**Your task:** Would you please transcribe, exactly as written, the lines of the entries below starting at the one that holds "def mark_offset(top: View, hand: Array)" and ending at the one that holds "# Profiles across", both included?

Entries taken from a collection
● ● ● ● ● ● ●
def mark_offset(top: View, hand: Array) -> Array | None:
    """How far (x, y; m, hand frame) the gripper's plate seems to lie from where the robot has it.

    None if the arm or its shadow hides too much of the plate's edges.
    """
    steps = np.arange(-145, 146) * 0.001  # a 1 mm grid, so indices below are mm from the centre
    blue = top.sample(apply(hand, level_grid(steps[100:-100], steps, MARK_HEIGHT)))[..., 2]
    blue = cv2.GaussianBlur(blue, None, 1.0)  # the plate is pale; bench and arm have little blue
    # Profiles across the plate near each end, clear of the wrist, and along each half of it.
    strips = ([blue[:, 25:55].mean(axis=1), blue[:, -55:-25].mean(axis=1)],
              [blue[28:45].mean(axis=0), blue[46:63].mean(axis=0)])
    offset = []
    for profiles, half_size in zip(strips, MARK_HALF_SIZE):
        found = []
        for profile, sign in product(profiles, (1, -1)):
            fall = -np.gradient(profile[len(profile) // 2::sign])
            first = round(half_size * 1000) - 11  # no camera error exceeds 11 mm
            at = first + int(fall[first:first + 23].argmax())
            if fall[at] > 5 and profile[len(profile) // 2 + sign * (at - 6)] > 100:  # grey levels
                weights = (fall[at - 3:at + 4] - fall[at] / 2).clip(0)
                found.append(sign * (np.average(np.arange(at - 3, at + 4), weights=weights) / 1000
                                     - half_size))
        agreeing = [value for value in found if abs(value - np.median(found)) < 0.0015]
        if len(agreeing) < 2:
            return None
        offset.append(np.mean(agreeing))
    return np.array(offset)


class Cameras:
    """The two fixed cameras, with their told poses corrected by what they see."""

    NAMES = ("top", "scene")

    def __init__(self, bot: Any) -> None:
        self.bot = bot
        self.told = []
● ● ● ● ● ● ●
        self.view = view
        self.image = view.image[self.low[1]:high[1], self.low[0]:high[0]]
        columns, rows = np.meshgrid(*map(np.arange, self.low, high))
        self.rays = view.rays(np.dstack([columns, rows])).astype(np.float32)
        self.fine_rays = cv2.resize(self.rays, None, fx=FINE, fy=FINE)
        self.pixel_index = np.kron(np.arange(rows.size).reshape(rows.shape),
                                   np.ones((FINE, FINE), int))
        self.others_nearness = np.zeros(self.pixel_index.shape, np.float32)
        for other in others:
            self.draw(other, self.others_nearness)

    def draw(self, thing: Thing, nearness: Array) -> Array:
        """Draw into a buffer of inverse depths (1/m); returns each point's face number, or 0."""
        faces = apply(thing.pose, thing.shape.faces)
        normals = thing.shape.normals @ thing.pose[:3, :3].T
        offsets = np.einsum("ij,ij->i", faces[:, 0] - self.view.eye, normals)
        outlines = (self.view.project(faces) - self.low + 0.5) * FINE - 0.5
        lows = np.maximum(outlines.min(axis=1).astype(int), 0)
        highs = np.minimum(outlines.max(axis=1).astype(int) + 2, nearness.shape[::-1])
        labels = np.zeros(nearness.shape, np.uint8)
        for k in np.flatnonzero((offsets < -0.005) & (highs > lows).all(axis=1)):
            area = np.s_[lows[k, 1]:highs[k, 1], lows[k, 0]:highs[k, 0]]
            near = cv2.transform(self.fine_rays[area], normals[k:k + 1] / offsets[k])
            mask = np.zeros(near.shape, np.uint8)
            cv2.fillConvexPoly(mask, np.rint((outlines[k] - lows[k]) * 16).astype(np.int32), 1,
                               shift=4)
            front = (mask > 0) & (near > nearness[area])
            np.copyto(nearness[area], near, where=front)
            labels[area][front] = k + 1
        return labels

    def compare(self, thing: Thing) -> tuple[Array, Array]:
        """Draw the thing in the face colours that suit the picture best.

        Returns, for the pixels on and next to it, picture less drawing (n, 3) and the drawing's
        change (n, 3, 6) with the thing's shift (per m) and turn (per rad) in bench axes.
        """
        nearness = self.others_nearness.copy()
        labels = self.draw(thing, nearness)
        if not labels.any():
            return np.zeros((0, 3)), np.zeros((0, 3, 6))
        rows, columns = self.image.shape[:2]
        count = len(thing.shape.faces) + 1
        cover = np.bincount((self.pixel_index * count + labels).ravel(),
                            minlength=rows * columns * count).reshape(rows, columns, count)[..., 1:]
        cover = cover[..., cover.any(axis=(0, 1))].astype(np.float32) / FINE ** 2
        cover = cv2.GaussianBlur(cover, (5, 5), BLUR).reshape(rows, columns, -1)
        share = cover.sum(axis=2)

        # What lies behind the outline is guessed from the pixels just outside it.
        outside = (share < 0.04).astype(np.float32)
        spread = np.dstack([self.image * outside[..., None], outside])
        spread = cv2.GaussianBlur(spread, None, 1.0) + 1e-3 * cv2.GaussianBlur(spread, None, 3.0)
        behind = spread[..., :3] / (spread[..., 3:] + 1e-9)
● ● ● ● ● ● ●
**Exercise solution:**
def mark_offset(top: View, hand: Array) -> Array | None:
    """How far (x, y; m, hand frame) the gripper's plate seems to lie from where the robot has it.

    None if the arm or its shadow hides too much of the plate's edges.
    """
    steps = np.arange(-145, 146) * 0.001  # a 1 mm grid, so indices below are mm from the centre
    blue = top.sample(apply(hand, level_grid(steps[100:-100], steps, MARK_HEIGHT)))[..., 2]
    blue = cv2.GaussianBlur(blue, None, 1.0)  # the plate is pale; bench and arm have little blue
    # Profiles across the plate near each end, clear of the wrist, and along each half of it.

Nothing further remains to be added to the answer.